Kasus konfirmasi positif Covid-19 di Indonesia per 25 Agustus 2020 sebanyak 157.859, naik 2.447 kasus dari sebelumnya. Meski terkesan banyak, faktanya berbanding terbalik.

Diterangkan Juru Bicara Satgas Covid-19 Wiku Adisasmito, perkembangan kasus aktif Covid-19 di Indonesia sejauh ini lebih rendah dari perkembangan rata-rata tingkat dunia. Ini berkaca dari kenaikan kasus harian yang terjadi di Indonesia.

"Per 25 Agustus misalnya, Indonesia memliki kasus aktif sebesar 24,1 persen atau 38.134 kasus, sementara di dunia itu persentasenya rata-rata 28,35 persen," terangnya dalam keterangan pers, belum lama ini.

Covid-19

Wiku pun menegaskan bahwa pada beberapa hari terakhir, Indonesia memiliki kecenderungan terjadinya penurunan angka kasus positif Covid-19. Ya, sekalipun tak bisa dibilang signifikan, tapi berdasar grafik angka kesembuhan, ini memperlihatkan kabar positif yang perlu diapresiasi.

Baca Juga : Liburan ke Labuan Bajo, Asyiknya Salmafina Sunan Berjemur Pakai Bikini

Kasus kesembuhan yang cukup membanggakan terjadi pada 24 Agustus, per harinya angka kesembuhan mencapai 3.560 kasus. Itu berarti, terjadi peningkatan tiga kali lipat dalam 3 minggu terakhir.

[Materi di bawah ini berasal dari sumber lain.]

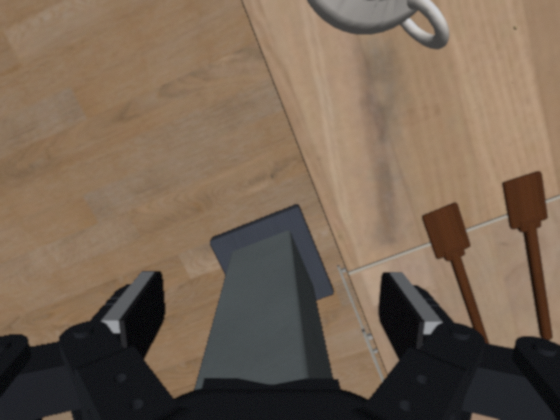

"Ini perlu diapresasi secara nasional dengan pencatatan yang ada dari seluruh daerah dalam 3 minggu terakhir," tutur dia

Kabar baik bukan hanya soal penambahan kasus yang lebih rendah dari rata-rata dunia, tetapi angka kesembuhan pasien Covid-19 di Indonesia pun memperlihatkan peningkatan yang baik. Menurut data yang dipegang Wiku, kasus sembuh di Indonesia itu angkanya 71,5 persen atau 112.867 kasus, sedangkan dunia itu rata-rata persentasenya 68,19.

Covid-19

Tapi, untuk kasus kematian, Indonesia tak bisa dipungkiri ada di atas rata-rata dunia. "Jumlah kasus meninggal 6.858 kasus atau 4,34 persen. Lebih tinggi dari persentase kasus kematian dunia yaitu 3,44 persen," tuturnya.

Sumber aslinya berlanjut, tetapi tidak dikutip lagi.